Newport Beach and Huntington Beach staged their own milquetoast rallies. Amused online observers deemed the participants’ unofficial title Vanilla Isis. The gatherings were more of a spoiled whine (wine?) fest, lamenting tyranny, as if white Americans at large knew the slightest thing about true tyranny, decrying blocked access to beaches and their infringed rights to congregate in houses of worship, touting hollow nationalist rhetoric as they waved flags and sported MAGA gear.
Not so coincidentally, every anti-closure protest seemed to be composed of an almost entirely white populace, revealing our continued Californian class divisions, as the majority of our citizens are not, to wit, white. Few Blacks, Asians, or Hispanics attended these protests, though there were some.

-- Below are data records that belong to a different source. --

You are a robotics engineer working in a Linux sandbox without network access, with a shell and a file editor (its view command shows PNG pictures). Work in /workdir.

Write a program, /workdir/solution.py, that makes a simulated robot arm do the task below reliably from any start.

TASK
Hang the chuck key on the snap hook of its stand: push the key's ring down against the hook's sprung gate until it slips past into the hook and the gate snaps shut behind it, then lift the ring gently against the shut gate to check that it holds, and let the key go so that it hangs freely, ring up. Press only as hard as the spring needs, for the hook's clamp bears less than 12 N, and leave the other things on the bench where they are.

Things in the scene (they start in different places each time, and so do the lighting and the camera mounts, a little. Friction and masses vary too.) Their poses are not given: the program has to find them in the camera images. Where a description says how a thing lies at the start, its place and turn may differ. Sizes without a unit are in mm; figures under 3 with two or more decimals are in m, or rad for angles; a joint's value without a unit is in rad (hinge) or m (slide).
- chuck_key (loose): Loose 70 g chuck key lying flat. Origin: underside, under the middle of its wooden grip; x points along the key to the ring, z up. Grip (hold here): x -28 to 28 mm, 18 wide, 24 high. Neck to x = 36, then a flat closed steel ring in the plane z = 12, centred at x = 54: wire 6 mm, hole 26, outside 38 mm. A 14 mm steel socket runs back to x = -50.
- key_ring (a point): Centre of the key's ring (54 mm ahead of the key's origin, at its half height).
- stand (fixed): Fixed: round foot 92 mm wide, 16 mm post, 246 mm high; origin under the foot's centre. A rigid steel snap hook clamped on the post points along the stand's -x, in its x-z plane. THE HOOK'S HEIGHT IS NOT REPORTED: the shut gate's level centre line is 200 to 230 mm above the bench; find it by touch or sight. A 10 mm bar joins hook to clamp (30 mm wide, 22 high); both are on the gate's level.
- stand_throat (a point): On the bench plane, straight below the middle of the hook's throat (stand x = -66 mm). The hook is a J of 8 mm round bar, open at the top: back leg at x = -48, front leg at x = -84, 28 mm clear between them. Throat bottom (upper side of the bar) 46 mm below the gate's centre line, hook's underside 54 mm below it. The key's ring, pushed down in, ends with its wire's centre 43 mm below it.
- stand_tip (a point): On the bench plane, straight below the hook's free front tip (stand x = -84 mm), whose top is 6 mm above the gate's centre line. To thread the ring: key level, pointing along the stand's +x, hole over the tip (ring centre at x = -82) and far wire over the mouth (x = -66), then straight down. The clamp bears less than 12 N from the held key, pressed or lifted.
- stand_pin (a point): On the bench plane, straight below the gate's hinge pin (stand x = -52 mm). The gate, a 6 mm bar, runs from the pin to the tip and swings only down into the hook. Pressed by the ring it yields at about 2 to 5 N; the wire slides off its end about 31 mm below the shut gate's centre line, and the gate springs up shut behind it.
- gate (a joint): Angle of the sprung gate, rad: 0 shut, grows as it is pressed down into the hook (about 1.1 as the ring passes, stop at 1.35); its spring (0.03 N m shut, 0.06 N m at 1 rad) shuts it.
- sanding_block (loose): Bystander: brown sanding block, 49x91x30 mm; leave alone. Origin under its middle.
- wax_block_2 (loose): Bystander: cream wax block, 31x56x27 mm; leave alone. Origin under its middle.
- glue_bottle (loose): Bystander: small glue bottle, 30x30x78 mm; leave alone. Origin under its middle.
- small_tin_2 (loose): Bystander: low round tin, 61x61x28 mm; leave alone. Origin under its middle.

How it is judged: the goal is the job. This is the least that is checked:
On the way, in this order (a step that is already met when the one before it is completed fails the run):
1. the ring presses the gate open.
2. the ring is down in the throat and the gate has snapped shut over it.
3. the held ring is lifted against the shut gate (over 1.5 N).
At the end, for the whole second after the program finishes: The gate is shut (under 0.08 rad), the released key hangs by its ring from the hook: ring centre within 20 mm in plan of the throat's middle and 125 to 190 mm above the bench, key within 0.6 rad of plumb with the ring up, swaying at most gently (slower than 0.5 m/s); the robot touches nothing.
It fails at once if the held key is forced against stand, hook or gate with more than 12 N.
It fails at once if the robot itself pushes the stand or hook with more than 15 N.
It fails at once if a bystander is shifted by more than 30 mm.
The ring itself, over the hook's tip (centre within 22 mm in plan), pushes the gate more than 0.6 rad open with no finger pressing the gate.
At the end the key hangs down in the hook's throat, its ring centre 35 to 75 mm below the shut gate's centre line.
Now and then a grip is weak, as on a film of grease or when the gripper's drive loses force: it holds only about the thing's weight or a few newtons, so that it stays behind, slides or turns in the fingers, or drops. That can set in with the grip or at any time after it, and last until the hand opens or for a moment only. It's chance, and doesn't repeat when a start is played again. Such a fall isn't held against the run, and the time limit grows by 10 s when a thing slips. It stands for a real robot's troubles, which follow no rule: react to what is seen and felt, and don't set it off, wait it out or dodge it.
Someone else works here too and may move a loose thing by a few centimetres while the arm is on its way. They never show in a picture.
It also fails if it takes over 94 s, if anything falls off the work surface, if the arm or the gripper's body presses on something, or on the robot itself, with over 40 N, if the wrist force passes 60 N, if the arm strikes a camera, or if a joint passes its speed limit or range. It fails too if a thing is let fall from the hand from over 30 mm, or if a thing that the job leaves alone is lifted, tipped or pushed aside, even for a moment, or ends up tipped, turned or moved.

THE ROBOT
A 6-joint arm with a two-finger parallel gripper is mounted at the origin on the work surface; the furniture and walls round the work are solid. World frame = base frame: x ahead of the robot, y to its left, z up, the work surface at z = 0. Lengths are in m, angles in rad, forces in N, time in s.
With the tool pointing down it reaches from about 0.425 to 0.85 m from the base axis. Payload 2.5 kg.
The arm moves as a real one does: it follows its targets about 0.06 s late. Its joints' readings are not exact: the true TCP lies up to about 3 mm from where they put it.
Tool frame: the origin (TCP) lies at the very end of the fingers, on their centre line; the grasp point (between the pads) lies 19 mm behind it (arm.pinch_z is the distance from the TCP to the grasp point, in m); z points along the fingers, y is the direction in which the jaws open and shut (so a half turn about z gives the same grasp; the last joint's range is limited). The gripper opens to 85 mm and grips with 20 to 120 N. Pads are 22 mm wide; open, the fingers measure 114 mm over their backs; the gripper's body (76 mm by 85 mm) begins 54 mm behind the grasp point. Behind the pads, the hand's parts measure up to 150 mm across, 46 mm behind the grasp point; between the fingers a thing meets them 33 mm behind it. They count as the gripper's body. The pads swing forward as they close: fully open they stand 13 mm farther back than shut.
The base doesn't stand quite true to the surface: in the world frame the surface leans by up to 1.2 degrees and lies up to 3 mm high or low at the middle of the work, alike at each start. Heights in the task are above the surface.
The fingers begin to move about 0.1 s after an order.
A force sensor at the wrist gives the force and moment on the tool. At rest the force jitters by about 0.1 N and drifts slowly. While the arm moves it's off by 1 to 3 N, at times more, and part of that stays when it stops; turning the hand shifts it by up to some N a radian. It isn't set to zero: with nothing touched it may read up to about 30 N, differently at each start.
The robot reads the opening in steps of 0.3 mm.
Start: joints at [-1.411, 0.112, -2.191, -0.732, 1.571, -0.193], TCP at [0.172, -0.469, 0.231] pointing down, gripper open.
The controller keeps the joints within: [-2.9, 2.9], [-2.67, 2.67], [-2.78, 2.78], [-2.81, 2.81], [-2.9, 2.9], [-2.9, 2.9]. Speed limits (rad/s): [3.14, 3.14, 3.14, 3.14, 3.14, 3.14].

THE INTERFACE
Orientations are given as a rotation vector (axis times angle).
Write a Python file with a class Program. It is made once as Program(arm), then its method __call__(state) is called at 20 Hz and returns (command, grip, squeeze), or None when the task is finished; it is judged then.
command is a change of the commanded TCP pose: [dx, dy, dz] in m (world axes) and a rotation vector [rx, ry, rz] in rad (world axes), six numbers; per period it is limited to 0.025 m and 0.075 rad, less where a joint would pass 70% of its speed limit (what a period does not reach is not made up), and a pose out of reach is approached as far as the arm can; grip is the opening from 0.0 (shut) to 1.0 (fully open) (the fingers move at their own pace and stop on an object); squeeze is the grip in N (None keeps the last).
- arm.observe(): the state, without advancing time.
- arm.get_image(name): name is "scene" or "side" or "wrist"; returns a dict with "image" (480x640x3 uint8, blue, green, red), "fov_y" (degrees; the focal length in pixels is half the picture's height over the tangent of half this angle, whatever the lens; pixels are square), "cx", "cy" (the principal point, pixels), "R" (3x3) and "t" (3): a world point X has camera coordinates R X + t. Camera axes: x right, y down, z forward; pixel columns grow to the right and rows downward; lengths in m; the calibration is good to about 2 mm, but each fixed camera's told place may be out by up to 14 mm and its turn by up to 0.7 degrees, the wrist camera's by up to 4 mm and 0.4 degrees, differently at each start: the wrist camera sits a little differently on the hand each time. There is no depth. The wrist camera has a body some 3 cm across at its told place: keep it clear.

And not so coincidentally, there were a disproportionate number of Covid-19 deaths among impoverished Black and Latino populations.
The Los Angeles Times reported low-income community residents were three times as likely to die from coronavirus complications than those in wealthier neighborhoods, and that Blacks and Latinos under fifty years of age were dying in significantly greater numbers than whites. Many of those most at risk worked in essential service jobs, or jobs that couldn’t be done from home. Translation: the folks who worked the factory lines, food distribution hubs, and backbone infrastructures were being hit the hardest as they ensured the general masses were fed and sheltered, despite earning some of the lowest wages in the country.
It was suggested the anti-lockdown protests were another example of white privilege, and it was hard to argue against that, as folks like the president of that time and his cronies were remotely supporting the race-baiting and rabble-rousing, likening it to righteous rebellions defending white rights much as Rosa Parks did for Black rights – a bit of a stretch, as that administration often wielded fear-based rants to fuel social media trends solely designed to keep a bid for reelection alive.
Conservatives were predictably going to be less inclined to back stay-at-home orders. Historically, conservatives tend to resist changes to the status quo. Armed white men showing up at statehouses in Michigan and Arizona protesting lockdowns were blatant reminders of how a good portion of the country lied entrenched in their securities derived from past eras of subjugation. Some of them carried nooses or confederate flags, some displayed swastikas emblazoned on their tacticool gear.
Several pundits posited the possibility that alt-right fringe groups were using virus restrictions as opportunities to exploit pandemic chaos and widen their influence. YouTube videos were posted online of white supremacist cells hosting celebrations of coronavirus mortality rates affecting minorities on a larger scale.
Who would have thought this country was still so fucking racist?
Yeah, that’s right. Everybody. Except us whiteboys.